Photo Credit: Peter Forton
Safeguarding the beautiful waters of our region.
The Grand Traverse Bay watershed is in northwest Michigan’s lower peninsula and drains approximately 976 square miles of land. The watershed covers major portions of Antrim, Grand Traverse, Kalkaska, and Leelanau counties, encompassing 55 townships and municipalities. The largest municipality in the watershed is the City of Traverse City. Other towns and villages in the watershed include Northport, Suttons Bay, Kingsley, Acme, Kalkaska, Mancelona, Bellaire, and Elk Rapids.
The watershed may be broken up into nine distinctive major drainage basins, referred to as subwatersheds. These subwatersheds are the Elk River Chain of Lakes, Boardman River, Mitchell Creek, Acme Creek, Tobeco Creek, Yuba Creek, east bay shoreline and tributaries, west bay shoreline and tributaries, and the Old Mission Peninsula.

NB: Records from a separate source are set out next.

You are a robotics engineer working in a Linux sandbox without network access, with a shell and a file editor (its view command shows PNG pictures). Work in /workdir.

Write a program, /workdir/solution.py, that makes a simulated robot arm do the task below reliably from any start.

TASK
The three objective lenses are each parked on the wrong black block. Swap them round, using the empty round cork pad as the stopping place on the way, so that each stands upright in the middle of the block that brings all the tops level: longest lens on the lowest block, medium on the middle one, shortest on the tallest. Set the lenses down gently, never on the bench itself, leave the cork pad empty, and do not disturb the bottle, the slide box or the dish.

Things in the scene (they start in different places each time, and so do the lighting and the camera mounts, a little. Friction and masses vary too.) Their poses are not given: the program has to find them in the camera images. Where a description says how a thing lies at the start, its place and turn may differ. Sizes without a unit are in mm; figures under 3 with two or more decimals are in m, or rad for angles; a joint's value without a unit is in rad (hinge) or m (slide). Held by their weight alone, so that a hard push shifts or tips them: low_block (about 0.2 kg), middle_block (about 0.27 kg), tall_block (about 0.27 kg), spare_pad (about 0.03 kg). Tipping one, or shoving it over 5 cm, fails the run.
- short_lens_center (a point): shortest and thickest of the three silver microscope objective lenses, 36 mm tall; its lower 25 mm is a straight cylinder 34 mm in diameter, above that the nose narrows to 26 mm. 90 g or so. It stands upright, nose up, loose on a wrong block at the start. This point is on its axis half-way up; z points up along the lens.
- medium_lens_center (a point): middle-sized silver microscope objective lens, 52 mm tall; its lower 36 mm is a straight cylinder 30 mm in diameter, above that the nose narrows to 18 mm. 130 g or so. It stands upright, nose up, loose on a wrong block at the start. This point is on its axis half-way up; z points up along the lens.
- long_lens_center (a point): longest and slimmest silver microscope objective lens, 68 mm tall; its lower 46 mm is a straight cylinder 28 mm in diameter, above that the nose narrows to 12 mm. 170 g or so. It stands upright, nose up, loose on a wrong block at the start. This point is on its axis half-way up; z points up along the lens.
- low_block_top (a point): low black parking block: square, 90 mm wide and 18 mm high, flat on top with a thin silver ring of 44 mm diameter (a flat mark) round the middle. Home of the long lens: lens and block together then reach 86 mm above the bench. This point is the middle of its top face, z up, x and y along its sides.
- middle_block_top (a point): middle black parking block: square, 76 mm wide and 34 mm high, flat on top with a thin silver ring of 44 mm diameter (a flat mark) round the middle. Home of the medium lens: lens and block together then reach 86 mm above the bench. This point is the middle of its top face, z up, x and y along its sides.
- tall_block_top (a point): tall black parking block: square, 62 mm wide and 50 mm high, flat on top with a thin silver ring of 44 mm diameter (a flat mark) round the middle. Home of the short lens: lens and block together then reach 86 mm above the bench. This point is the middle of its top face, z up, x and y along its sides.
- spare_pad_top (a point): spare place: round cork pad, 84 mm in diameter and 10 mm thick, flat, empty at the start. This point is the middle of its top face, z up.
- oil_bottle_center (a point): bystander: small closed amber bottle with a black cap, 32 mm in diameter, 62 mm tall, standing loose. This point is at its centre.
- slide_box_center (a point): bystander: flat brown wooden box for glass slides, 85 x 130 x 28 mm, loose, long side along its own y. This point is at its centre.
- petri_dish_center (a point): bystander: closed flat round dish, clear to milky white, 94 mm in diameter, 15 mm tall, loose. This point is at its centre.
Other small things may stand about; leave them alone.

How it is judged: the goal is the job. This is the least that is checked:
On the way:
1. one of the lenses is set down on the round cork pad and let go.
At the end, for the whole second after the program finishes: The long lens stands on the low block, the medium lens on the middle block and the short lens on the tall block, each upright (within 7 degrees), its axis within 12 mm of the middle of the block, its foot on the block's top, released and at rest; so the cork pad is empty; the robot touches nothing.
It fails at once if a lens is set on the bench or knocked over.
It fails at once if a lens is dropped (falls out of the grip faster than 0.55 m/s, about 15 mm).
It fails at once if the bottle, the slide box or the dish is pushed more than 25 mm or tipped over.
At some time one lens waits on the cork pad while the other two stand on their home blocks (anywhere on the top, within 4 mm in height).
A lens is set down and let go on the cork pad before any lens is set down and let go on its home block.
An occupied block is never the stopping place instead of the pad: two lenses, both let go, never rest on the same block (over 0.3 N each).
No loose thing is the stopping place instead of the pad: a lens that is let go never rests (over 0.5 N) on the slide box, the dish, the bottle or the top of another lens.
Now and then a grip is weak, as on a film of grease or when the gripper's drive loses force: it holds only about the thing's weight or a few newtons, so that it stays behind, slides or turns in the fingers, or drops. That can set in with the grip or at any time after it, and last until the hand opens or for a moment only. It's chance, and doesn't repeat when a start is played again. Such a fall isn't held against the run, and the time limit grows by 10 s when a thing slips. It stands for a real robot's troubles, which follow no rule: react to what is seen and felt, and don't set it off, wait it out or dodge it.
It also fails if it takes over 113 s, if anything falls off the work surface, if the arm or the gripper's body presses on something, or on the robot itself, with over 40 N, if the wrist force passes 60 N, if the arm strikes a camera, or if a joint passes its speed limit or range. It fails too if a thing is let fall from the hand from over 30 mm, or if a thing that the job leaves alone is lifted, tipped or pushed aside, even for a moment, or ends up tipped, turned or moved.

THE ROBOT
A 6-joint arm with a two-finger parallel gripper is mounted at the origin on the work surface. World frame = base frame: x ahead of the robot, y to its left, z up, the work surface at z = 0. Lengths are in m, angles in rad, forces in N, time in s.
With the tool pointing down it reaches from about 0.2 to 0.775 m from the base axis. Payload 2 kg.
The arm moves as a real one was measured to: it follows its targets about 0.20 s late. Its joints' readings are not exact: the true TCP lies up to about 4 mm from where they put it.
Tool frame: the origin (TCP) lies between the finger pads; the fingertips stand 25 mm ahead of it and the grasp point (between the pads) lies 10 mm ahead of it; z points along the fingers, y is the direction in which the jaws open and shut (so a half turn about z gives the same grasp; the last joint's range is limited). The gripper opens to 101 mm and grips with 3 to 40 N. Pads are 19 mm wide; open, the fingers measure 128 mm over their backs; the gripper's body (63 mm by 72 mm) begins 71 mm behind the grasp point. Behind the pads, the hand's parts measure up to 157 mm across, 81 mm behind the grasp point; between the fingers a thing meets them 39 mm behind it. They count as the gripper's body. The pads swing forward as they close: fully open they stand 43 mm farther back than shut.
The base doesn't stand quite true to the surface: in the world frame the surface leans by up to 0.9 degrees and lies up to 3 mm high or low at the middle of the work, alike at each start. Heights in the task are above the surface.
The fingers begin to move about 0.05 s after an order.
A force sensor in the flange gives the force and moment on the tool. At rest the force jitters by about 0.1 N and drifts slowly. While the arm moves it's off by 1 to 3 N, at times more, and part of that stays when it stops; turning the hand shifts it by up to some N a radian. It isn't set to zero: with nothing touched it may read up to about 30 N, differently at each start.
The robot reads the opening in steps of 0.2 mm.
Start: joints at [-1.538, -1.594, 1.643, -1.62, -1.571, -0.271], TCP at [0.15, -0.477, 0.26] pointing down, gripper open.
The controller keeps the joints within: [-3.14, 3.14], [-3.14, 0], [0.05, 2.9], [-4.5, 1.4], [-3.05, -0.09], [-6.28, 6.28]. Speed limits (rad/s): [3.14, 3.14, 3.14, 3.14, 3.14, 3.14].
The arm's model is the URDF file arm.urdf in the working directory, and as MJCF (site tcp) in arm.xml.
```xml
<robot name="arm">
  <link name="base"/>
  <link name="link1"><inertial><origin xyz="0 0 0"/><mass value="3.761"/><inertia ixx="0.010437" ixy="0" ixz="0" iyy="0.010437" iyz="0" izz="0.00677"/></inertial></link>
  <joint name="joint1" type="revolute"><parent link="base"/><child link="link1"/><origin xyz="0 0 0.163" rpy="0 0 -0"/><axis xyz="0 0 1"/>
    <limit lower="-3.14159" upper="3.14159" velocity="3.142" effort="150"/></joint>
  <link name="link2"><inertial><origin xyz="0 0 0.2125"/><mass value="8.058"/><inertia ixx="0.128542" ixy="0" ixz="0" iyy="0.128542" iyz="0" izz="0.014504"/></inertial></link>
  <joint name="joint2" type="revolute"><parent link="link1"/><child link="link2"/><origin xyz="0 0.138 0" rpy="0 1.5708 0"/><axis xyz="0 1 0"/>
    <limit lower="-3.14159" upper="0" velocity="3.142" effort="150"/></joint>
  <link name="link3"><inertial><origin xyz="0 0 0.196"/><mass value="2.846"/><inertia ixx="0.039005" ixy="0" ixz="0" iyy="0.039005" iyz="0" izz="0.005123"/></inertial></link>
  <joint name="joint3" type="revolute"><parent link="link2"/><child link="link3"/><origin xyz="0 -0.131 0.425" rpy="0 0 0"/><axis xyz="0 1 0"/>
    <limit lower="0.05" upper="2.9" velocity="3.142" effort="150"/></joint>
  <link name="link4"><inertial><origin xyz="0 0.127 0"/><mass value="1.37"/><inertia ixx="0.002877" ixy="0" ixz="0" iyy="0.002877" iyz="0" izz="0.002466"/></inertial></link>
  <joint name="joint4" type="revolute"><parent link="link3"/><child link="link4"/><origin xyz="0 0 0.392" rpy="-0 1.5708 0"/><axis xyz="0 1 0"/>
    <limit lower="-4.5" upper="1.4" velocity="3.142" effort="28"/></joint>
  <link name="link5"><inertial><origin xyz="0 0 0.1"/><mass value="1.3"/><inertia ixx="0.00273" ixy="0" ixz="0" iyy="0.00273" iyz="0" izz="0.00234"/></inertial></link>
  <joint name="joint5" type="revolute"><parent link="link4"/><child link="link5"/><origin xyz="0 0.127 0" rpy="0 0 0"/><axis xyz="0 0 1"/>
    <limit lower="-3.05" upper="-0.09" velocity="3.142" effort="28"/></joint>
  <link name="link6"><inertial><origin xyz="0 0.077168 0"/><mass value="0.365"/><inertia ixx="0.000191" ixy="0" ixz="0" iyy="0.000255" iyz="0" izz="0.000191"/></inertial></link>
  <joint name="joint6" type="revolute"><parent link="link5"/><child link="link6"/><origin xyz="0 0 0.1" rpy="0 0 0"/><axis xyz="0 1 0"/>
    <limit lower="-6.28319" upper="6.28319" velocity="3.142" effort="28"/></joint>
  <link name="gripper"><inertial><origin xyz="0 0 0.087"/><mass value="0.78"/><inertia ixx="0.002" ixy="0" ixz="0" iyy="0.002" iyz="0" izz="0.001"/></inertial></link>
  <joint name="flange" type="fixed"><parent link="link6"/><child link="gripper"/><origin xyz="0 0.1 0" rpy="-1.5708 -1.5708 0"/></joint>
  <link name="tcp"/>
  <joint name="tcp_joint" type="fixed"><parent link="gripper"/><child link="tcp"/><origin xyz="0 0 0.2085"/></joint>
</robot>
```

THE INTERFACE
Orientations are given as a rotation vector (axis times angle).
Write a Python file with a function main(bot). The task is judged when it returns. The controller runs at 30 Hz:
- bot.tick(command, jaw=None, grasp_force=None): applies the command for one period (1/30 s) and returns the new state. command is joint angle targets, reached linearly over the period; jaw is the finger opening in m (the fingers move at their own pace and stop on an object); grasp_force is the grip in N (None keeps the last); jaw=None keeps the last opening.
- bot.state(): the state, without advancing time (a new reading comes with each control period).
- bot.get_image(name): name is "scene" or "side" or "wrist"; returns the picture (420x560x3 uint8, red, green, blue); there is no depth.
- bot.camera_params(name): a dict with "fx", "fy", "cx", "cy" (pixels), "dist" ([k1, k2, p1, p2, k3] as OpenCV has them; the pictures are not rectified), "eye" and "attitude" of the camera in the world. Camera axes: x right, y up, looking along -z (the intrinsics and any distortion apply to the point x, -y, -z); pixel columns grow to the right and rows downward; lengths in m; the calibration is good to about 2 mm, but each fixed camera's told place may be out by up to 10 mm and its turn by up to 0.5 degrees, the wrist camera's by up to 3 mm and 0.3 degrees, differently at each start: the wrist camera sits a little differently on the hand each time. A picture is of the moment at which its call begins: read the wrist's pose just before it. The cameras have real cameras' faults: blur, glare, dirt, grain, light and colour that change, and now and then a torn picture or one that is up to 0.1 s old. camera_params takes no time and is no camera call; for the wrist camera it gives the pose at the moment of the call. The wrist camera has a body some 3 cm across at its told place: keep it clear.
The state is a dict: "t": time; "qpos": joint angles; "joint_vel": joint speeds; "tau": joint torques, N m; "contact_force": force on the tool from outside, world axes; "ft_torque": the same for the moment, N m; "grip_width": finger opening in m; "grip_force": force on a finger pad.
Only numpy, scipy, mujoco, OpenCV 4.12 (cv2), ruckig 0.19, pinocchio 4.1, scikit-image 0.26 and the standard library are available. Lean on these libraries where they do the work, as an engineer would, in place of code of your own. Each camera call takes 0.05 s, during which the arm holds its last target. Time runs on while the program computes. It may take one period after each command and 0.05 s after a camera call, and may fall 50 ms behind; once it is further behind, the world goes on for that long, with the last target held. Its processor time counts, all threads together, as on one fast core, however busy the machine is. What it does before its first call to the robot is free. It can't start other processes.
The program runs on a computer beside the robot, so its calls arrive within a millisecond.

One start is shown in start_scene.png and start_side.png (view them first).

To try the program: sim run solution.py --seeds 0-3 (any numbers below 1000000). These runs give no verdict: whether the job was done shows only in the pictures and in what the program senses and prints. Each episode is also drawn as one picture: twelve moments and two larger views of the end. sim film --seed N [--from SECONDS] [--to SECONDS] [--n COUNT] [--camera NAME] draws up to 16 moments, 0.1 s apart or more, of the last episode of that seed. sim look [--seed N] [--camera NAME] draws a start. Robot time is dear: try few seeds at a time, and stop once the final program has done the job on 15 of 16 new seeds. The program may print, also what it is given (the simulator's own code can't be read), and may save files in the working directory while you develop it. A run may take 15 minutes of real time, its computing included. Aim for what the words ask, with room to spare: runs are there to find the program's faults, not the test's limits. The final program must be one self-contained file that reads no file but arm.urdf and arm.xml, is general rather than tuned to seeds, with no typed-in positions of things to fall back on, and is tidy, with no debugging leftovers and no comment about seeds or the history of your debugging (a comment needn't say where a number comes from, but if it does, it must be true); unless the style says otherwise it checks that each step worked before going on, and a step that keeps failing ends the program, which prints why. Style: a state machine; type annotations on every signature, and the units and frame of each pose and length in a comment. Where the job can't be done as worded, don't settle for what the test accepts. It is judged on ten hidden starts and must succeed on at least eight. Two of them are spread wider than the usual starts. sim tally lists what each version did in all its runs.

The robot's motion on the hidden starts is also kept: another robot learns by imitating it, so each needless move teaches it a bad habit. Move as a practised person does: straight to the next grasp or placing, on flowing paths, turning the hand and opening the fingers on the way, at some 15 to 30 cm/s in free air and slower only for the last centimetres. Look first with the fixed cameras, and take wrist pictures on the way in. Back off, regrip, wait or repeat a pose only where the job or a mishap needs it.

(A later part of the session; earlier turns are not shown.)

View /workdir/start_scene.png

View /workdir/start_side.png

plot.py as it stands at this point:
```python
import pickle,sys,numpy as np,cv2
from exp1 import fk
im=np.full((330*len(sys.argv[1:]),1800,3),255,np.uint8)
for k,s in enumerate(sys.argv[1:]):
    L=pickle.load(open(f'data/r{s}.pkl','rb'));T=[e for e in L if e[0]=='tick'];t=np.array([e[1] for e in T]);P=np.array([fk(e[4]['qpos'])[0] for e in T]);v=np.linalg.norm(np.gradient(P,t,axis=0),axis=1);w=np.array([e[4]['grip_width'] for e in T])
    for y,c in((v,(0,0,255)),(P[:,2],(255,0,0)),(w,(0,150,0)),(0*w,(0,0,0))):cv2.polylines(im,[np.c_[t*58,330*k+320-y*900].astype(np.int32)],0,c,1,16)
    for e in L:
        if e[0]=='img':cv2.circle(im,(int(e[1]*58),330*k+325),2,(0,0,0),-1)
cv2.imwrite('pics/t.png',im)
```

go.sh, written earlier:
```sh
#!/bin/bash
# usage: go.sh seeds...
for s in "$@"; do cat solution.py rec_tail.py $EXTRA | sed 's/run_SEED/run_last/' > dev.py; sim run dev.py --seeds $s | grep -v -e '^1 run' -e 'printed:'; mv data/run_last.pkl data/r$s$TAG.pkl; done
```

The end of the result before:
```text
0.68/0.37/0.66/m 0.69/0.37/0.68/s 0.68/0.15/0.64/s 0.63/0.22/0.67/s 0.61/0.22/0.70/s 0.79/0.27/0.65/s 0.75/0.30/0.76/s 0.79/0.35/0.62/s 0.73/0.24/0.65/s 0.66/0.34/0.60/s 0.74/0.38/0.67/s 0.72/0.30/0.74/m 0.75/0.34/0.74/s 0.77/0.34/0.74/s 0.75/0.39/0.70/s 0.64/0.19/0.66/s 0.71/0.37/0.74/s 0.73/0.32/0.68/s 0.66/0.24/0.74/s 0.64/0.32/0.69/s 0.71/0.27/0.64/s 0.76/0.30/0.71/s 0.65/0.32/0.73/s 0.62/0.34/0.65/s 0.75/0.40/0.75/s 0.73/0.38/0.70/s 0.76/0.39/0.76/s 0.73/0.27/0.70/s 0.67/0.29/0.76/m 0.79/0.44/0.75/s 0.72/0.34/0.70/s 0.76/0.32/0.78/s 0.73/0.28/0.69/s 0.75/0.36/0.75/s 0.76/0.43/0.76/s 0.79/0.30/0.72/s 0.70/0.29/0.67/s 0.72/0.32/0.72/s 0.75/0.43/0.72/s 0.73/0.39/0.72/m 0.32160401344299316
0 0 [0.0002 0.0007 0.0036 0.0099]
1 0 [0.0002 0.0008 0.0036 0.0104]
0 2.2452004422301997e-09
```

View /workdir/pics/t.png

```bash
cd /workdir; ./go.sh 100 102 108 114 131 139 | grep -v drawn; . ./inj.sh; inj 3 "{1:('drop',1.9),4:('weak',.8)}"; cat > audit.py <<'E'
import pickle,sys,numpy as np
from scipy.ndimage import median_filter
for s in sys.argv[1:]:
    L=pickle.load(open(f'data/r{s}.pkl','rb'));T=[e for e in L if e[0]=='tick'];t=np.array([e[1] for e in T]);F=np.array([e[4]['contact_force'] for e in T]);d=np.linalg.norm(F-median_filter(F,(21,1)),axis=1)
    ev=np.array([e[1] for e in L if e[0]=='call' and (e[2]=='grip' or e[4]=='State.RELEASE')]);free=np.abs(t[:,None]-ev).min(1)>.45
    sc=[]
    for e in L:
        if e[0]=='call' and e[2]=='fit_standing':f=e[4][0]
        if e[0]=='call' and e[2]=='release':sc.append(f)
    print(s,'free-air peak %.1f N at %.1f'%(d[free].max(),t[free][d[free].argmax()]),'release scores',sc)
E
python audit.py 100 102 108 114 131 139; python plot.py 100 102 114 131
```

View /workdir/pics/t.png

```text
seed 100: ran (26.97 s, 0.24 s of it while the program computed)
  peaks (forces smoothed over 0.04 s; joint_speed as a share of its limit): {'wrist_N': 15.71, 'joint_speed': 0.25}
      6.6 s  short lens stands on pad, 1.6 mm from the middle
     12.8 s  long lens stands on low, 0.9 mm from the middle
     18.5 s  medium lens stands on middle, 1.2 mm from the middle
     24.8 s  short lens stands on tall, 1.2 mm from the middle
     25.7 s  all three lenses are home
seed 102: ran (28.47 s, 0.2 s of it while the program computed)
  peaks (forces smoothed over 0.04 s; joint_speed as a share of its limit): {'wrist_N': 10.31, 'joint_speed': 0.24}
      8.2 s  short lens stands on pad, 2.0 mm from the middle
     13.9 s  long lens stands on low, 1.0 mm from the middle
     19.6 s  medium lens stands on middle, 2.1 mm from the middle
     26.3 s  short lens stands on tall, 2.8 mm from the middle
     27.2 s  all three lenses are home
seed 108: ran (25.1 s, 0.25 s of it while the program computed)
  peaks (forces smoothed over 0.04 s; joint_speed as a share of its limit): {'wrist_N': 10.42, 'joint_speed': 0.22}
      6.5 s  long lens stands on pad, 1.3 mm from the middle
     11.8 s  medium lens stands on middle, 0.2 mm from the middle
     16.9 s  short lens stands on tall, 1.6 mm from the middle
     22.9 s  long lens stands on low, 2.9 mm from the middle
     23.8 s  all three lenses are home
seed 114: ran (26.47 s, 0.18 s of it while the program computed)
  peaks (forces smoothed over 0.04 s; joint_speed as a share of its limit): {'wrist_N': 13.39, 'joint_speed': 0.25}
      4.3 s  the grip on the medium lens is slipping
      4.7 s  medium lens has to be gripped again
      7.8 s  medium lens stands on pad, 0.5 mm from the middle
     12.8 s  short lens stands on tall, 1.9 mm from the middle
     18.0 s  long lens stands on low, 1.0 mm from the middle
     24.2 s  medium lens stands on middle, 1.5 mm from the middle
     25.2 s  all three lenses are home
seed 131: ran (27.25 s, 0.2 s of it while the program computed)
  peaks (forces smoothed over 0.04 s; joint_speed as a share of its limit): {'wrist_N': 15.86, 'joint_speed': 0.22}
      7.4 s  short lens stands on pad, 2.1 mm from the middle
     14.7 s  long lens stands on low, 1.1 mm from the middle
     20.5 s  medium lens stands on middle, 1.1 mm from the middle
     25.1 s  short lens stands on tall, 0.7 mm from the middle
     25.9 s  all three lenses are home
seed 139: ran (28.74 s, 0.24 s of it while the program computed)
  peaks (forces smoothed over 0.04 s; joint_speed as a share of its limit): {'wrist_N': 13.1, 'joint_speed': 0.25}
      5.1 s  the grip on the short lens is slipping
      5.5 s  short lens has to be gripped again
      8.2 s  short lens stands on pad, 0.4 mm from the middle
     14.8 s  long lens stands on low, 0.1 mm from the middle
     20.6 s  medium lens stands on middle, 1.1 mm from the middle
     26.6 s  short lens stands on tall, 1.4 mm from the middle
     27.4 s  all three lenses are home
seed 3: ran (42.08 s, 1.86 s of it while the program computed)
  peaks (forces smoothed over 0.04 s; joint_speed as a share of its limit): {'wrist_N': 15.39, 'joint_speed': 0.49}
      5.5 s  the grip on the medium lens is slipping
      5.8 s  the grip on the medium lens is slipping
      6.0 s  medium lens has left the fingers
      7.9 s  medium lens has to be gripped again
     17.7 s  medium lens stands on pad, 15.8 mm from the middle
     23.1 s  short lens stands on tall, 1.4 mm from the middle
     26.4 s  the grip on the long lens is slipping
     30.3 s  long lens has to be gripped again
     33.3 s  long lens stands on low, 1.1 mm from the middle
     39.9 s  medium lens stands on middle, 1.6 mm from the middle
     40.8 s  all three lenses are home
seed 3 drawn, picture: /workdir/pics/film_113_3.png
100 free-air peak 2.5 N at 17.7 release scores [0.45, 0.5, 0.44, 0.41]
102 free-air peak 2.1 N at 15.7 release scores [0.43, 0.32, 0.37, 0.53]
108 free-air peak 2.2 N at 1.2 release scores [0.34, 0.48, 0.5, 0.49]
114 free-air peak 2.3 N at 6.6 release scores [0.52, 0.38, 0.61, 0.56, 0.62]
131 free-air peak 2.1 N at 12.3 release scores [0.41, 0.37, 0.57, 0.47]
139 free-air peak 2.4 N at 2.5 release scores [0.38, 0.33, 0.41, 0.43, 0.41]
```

Grand Traverse Bay stretches along 132 miles of Lake Michigan shoreline, spans 10 miles at its widest point, stretches a lengthy 32 miles to its base in Traverse City, and is 590 feet at its deepest point. The bay is divided into western and eastern arms by a peninsula that extends northward approximately 18 miles. Overall, the prevailing opinion among experts is that the water quality in Grand Traverse Bay is excellent. Grand Traverse Bay is one of the few remaining high-quality embayments in the Great Lakes and arguably has the highest water quality of the larger Lake Michigan bays.
The Grand Traverse Bay watershed is one of the premier tourist and outdoor recreation regions in Michigan and is home to more than 150,000 people. Its natural resource base and beauty contributes significantly to the quality of life enjoyed by seasonal and year-round residents accounting for the area’s continued growth and prosperity. The Grand Traverse Bay region is currently experiencing tremendous population growth and development pressure, demonstrated by an average 34% increase in population growth in the four major counties encompassing the watershed in the last 50 years alone.
Grand Traverse Bay Watershed
Square Mile Area
Miles of Lake Michigan Shoreline
Threats to the Grand Traverse Bay Watershed
Major nonpoint source pollutants (pollution that comes from many sources) in the Grand Traverse Bay watershed include sediment, nutrients, pathogens, and toxic substances. Other pollutants include thermal pollution, changes to hydrologic flow, invasive species, and loss of habitat. Many of these pollutants are either currently affecting water quality throughout the Grand Traverse Bay watershed or pose future threats if not addressed. In Grand Traverse Bay specifically, invasive species and toxic substances (including emerging contaminants like PFAS and microplastics) are priority concerns. Additionally, there are localized areas with elevated nutrients that may cause problems.
There are two essential aspects of our efforts that help us identify and assess threats to water quality and find sustainable solutions to repair and improve our waters. First, we monitor water quality in a variety of locations, often through volunteer collaboration, to identify threats, gauge restoration progress, and track changes in water quality over time. Additionally, we manage projects throughout the watershed, each implementing proven methods of pollution prevention and/or restoration. Our projects include establishing stormwater management and green infrastructure practices, installing riparian vegetation, naturalizing shorelines and streambanks, and restoring wetlands and hydrologic connectivity. We created a series of interactive maps to display the location and information associated with our monitoring and restoration sites.
Grand Traverse Bay Watershed Protection Plan
The Grand Traverse Bay Watershed Protection Plan lays out a vision and framework for watershed protection. Since the plan’s initial approval in 2003, TWC has received more than $15 million in funding to implement key portions of the watershed protection plan that annually prevents 2,232 tons of sediment, 1,623 pounds of phosphorus, and 5,358 pounds of nitrogen from entering Grand Traverse Bay and its watershed.